Tiga alat berat ini bekerja selama kurang lebih delapan jam lebih untuk melakukan pengerukan material yang membentuk aliran sungai yang melintasi jalan Raya Magelang-Yogyakarta dengan ketebalan lebih dari 50 sentimeter dengan lebar 100 meter.

Namun, sisa-sisa material pengerukan sampai saat ini masih menggunung di tepi jalan. Untuk itu, bagi para pengguna kendaraan agar lebih berhati-hati karena di sepanjang jalan raya Magelang-Jogjakarta selain material pasir dan lumpur, aliran air dari Kali Putih masih mengalir hampir separoh jalan lebih.

Terutama di bekas timbunan material banjir lahar dingin yang membentuk aliran sungai seperti pada masa tahun 1940-an.
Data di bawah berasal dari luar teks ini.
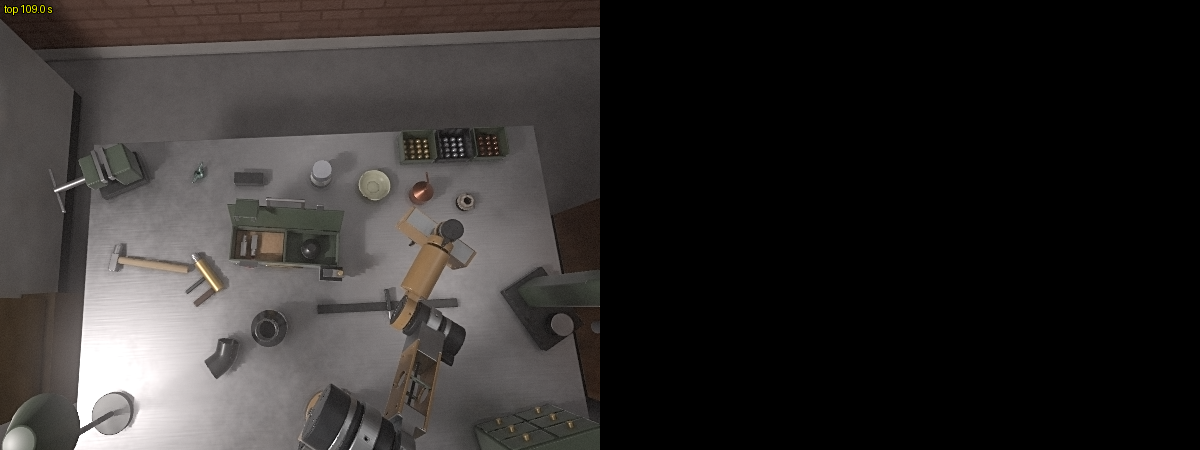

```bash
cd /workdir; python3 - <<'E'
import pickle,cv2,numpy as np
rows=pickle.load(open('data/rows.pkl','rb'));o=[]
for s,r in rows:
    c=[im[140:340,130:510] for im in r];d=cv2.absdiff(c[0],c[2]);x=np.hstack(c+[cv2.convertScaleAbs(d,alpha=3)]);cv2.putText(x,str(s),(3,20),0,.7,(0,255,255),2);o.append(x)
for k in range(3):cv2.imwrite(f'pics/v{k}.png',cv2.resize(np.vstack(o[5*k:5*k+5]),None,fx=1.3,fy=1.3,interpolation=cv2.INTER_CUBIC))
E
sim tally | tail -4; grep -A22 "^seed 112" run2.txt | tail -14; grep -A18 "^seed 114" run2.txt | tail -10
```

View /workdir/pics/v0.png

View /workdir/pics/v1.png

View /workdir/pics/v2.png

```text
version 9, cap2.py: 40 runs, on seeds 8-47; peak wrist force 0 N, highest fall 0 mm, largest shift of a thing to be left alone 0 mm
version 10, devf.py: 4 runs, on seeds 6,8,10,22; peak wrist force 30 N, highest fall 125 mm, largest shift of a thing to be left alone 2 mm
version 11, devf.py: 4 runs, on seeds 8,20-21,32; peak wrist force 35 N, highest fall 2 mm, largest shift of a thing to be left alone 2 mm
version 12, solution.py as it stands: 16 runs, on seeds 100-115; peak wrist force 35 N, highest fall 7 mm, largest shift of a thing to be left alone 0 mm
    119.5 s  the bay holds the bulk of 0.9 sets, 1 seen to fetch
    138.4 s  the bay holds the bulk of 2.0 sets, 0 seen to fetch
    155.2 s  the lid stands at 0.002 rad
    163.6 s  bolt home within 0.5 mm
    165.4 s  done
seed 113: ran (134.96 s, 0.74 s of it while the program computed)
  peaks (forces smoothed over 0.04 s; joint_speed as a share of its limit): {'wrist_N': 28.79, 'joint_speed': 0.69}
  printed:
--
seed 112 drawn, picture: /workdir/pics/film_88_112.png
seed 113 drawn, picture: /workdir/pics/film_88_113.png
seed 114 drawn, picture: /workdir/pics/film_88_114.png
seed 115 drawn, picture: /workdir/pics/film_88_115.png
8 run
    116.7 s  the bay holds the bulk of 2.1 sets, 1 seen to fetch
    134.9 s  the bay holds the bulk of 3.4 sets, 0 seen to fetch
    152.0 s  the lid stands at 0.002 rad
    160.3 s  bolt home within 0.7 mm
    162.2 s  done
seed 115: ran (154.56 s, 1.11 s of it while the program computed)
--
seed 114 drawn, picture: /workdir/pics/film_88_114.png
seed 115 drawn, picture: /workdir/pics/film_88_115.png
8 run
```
Pasalnya, separuh jalan aspalnya sudah tergerus oleh terjangan banjir lahar dingin untuk yang keempat kalinya ini.

Purwanto (45) warga Desa Jumoyo, Kecamatan Salam, menyatakan banjir yang terjadi semalam terhitung masih kecil karena sudah dilakukan normalisasi Kali Putih paska banjir yang ketiga kalinya pada Minggu (09/01/2011) yang terbesar.

“Semalam banjir hanya air, lumpur dan kerikil sehingga tidak begitu lama menutup jalan Raya Magelang-Yogyakarta,” tegas Purwanto.

Budi Santoso (55) petugas pengawas lapangan Bina Marga menyatakan tergerusnya aspal yang sudah separu jalan raya Magelang-Yogyakarta Km 23 itu akibat hantaman keras batu-batu serta gerusan banjir lahar dingin.

Selain itu, ditambah lagi dengan normalisasi Kali Putih yang belum selesai kemudian datang banjir lahar dingin kembali yang sempat menjebolkan talud sepanjang kurang lebih 20 meter yang belum permanen.

“Talud belum permanen hanya dari tumpukan batu dan pasir sehngga karena semalam arus banjir terhitung tinggi maka talud jebol dan bocor mengakibatkan meluapnya Kali Putih,” tegas Budi.

dtc/tya

lowongan pekerjaan
CV MITRA RAJASA, informasi selengkapnya KLIK DISINI

Kolom

GAGASAN
Intelek Banal Kampus Milenial

Gagasan ini dimuat Harian Solopos edisi Sabtu (9/12/2107). Esai ini karya Adi Putra Surya Wardhana, alumnus Program Studi Ilmu Sejarah Fakultas Ilmu Budaya Universitas Sebelas Maret. Alamat e-mail penulis adalah adiputra.48697@gmail.com. Solopos.com, SOLO — Beberapa waktu lalu beberapa kawan yang menempuh…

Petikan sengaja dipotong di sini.